There are, of course, strikes and strikes. When nurses strike, we have sympathy for them because what they do matters, and they are generally in the job for the right reasons.
But if I were to give just a small amount of advice, I would straighten my message out.
In looking to try and get the public on side, don't tell me about how tired you are, and how the hours kill you, and how you're emotionally wrung out at the end of the day. And these are the messages I am seeing in this current campaign. Although I am sure all of that is true, it doesn't have anything to do with what you earn. Or it shouldn't.
There is certain work you do because you are drawn to it, and pay is separate to it. I have done this job in various forms for 36 years and I have earned comparatively nothing and comparatively quite a lot. But the enjoyment factor has always remained separate to the wage packet.
So if it's workload you're worried about, then taking or rejecting 2% isn't going to change that. But that 2% is the real issue. This 2% - is it an ordinary offer? You bet it is. But, and here's the problem with heavily unionised jobs, they never deliver the returns a lot of those in the union actually deserve. And they never deliver them because they can't.
By the very nature of mass unionism you are destined for the smallest of pay rises and the constant upheaval of stop work meetings and industrial action. When you're offering 27,000 people a pay rise, that's a lot of money, even if it's 2%.
And let's be honest, not everyone deserves 2%. I bet there are nurses that deserve 20%. Why? Because they're brilliant, because they go the extra mile, they're angels and life savers and guardians of care and hope and support at the darkest of times. Would you pay that person more? Of course you would.
But in the group of 27,000 that individual brilliance is lost in the crowd and it's the crowd the unions represent. The union view is, all for one and one for all, which is a fine sentiment until it comes to pay day. And on pay day, the offer is always small because you're multiplying it out not by the handful, but by the thousand. Not by the individual brilliance or skill, but by the large collective. And so the nurses will strike.

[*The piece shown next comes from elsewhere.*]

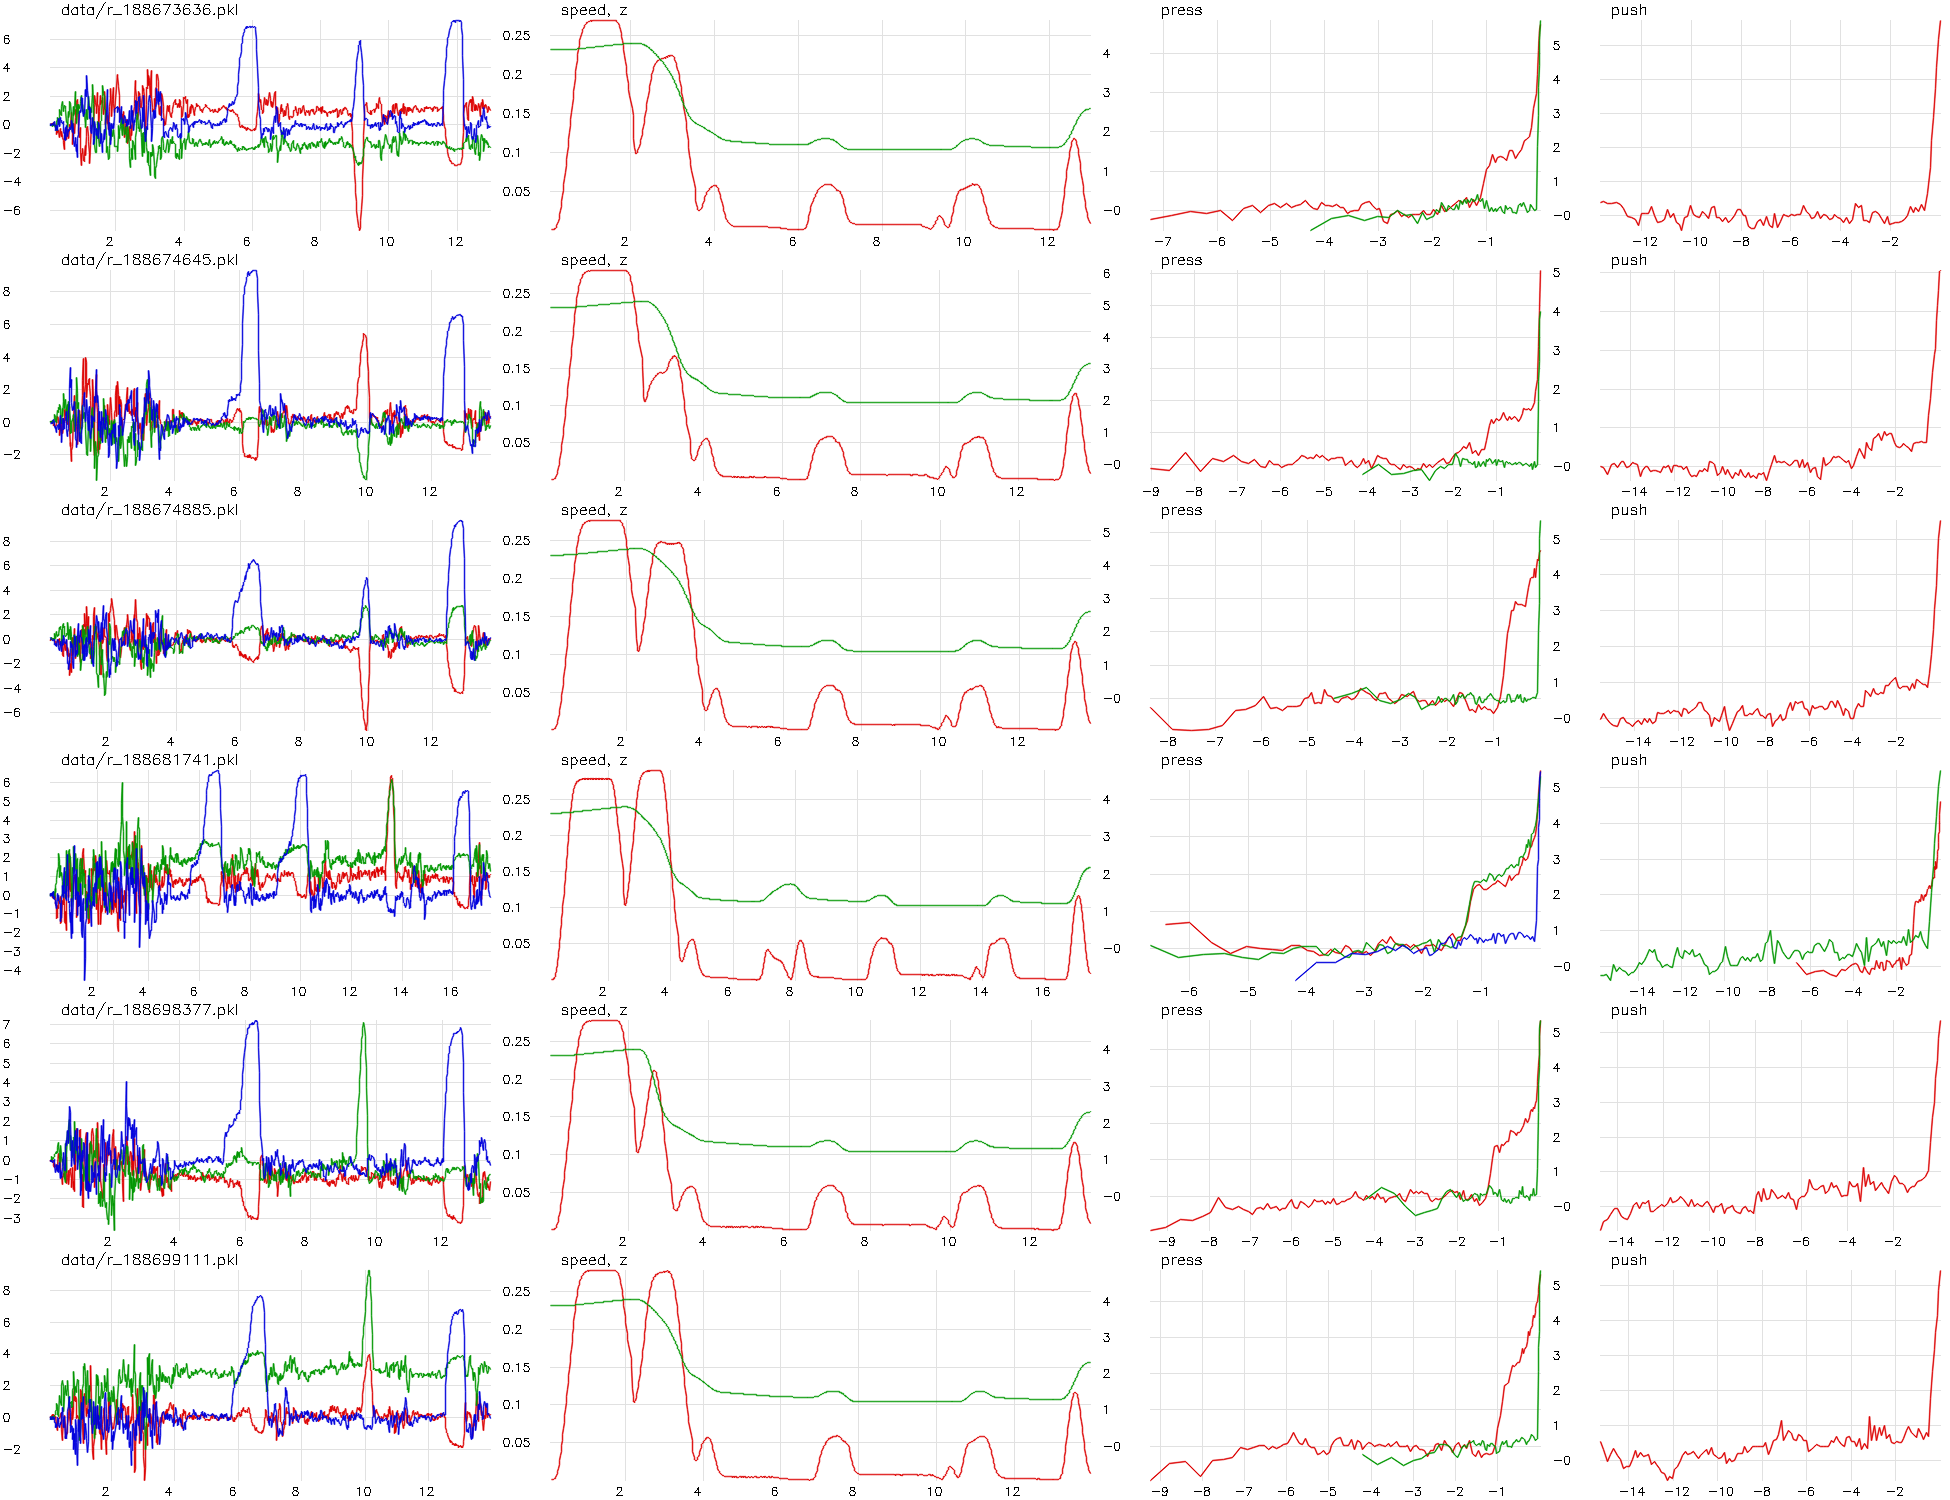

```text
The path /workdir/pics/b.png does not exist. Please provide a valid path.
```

Will they get a better deal by a strike? Probably. Will it be what they want? No. Never is. What it will be is a half-way, half-baked, half-ordinary sort of compromise. Because that's how these things always play out: one side gets exhausted and blinks first.
The unions will feel emboldened these days because the party on which they pull the strings of influence is in government. So we will see more and more of this sort of thing.
But as much support as I may have for nurses - and I do - if they insist in remaining in an age-old industrial mechanism, it is a lifetime of 2 and 3% rises, of votes and stop-works and strikes, and of ultimately of not feeling like you are getting what you deserve.
Who, in a profession as important as health care, deserves that?